Some human rights advocates have been adamant that such self-serving motivations are highly short-sighted. According to Debbie Stothard, the executive director of ALTSEAN, the Alternative Asean Network on Burma, “The reality is that any country that wishes to have sustainable trade relations with Burma has to realise that the international crimes there are generating instability which is not conducive to trade.”

While the U.N. balks at the CoI, several experts, including Professor Tyler Giannini, director of Harvard Law School’s International Human Rights Clinic (IHRC), are keen to deter what they see as an imminent catastrophe unfurling in Burma.

Addressing a press gathering in early October, Giannini laid out, in strictly legal terms, the case for a CoI into possible war crimes and crimes against humanity in Burma.

“We decided to look specifically at only U.N. documents,” Giannini said, referring to the IHRC’s publication ‘Crimes in Burma’. “The conclusion was that U.N. institutions have consistently acknowledged abuses and used legal terms associated with international crimes, including that violations have been ‘widespread’, ‘systematic’ or ‘part of a state policy’.”

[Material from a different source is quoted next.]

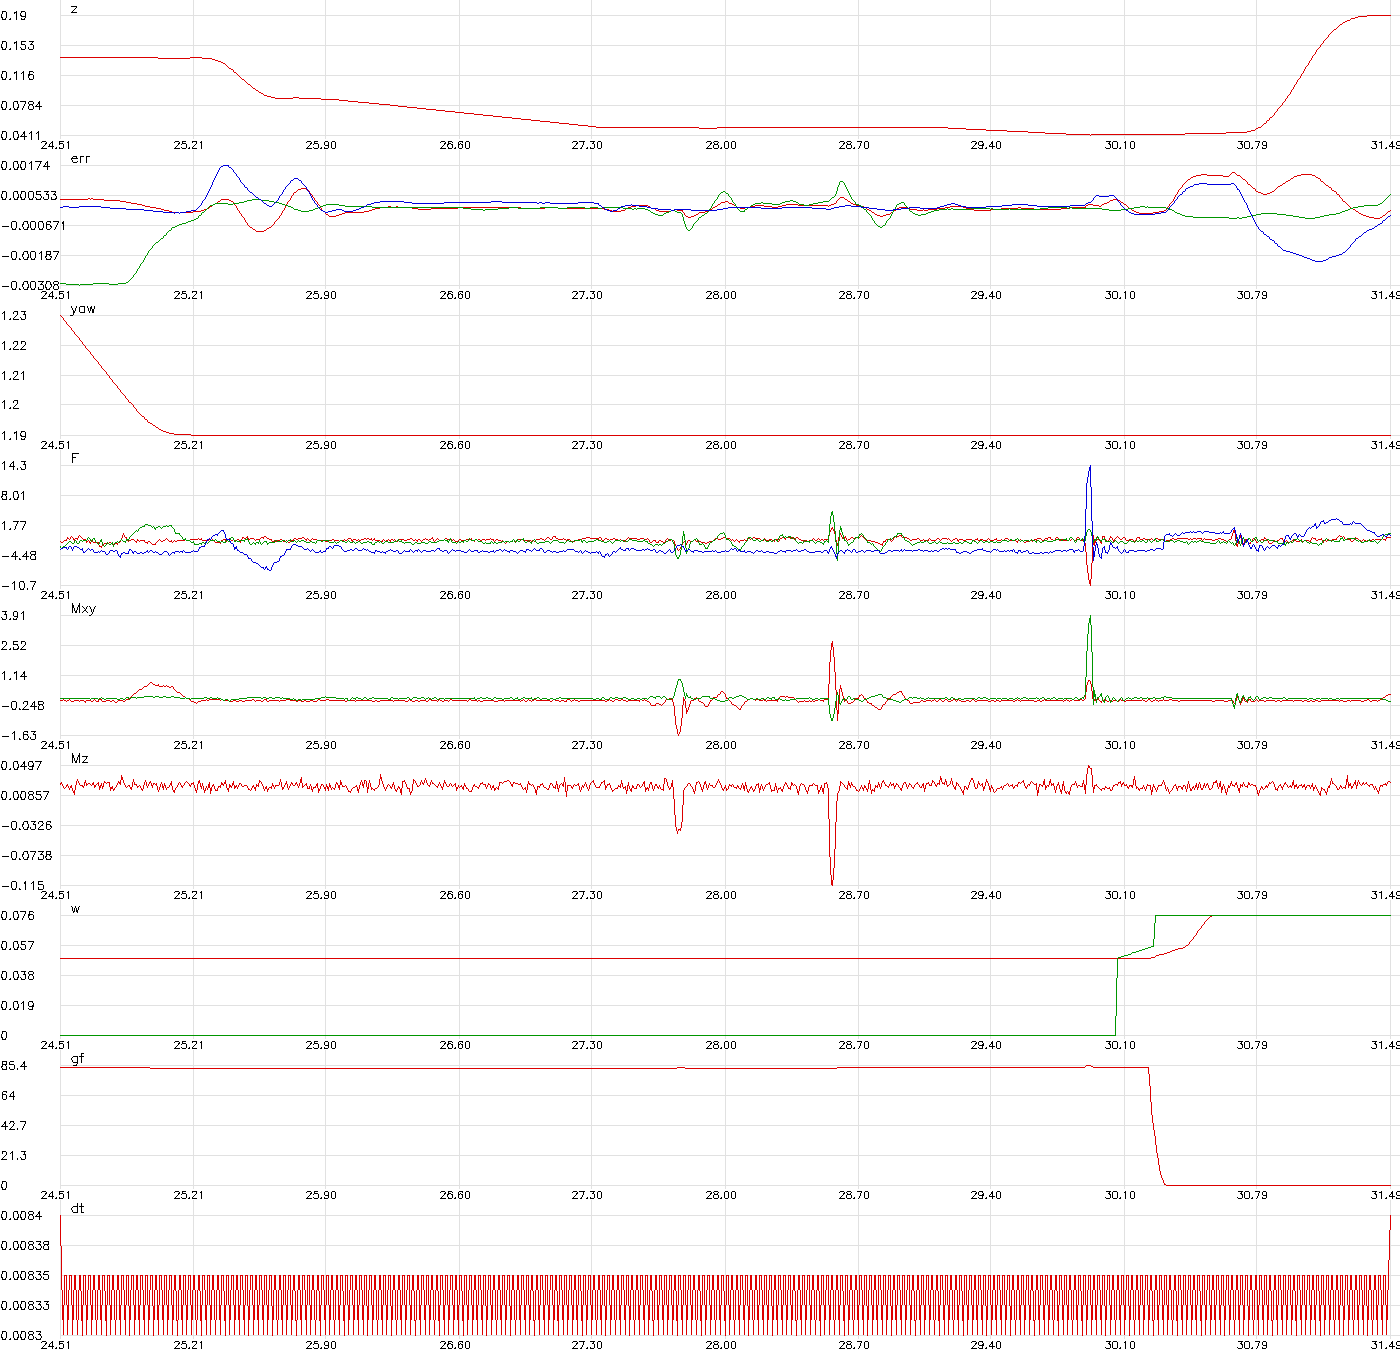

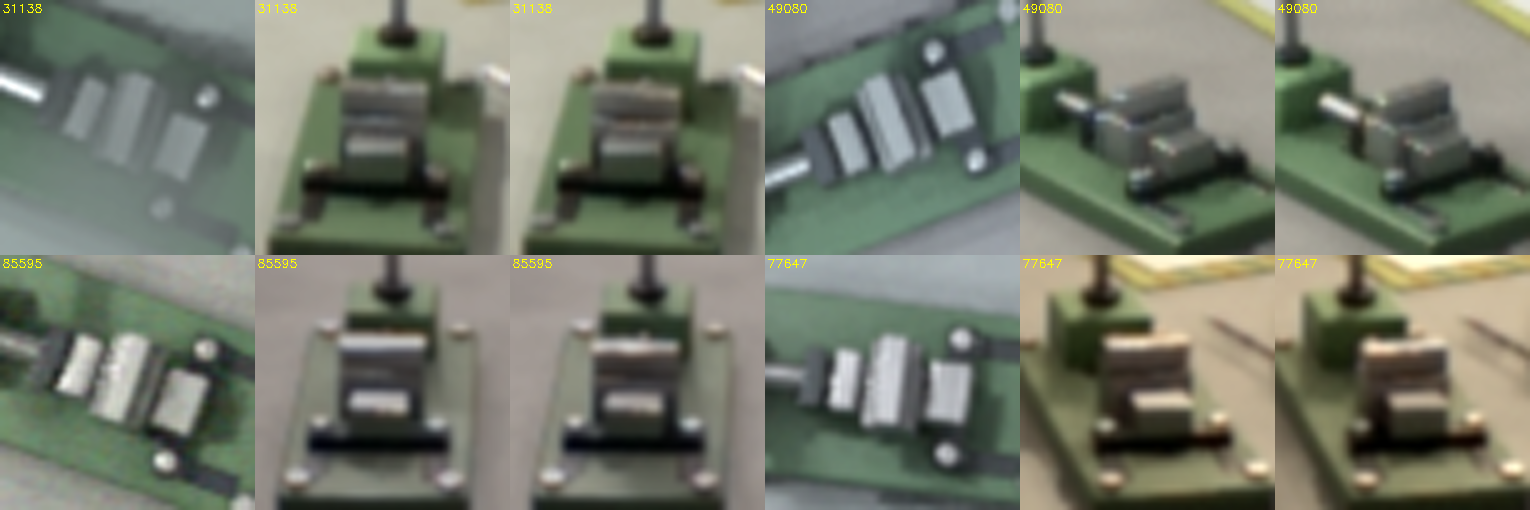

“Based on previous precedent,” Giannini concluded, “the U.N.’s next step should be to set up a CoI and that follows directly from comparisons to Darfur and to Rwanda and to former Yugoslavia.”

Giannini’s allusions to genocide are in line with the opinions of countless other human rights experts. “What we’ve seen unfolding in Burma over the past few decades has been a slow burning genocide for several communities,” Stothard told IPS.

“We’ve seen what happened in Cambodia,” she added. “Southeast Asia has already hosted one terrible tragedy. The longer the regional and international community refuses to deal with Burma the longer they condemn our region to yet another similar situation.”

The Special Rapporteur expressed similar fears about Burma’s future, post-elections.

“It will take a long time for Myanmar to have meaningful democratic institutions,” Quintana told IPS. “This country has been under military government for 40 years. It is militarised at every level.”

But while conversations continue in press rooms and conference halls, the situation on the ground in Burma becomes more and more intolerable for those living there.

Wa Ku Shee, a representative of the Women’s League of Burma, could not hold back her tears during her presentation to the United Nations Burma Fund in early October.

Haltingly, she described the plight of a mother with two infants fleeing her village from soldiers. When her daughter was shot, she was forced to leave her dying in the forest in the hopes of carrying her son to safety. Before she reached the hospital, her son was shot in the thigh, and eventually bled to death in her arms.

“The situation of the civilians in the middle of this armed conflict is extreme,” Quintana told IPS. “It is not enough to say we need free and fair elections. We need to include justice for past violations in order to deter future violations and this is a serious challenge.”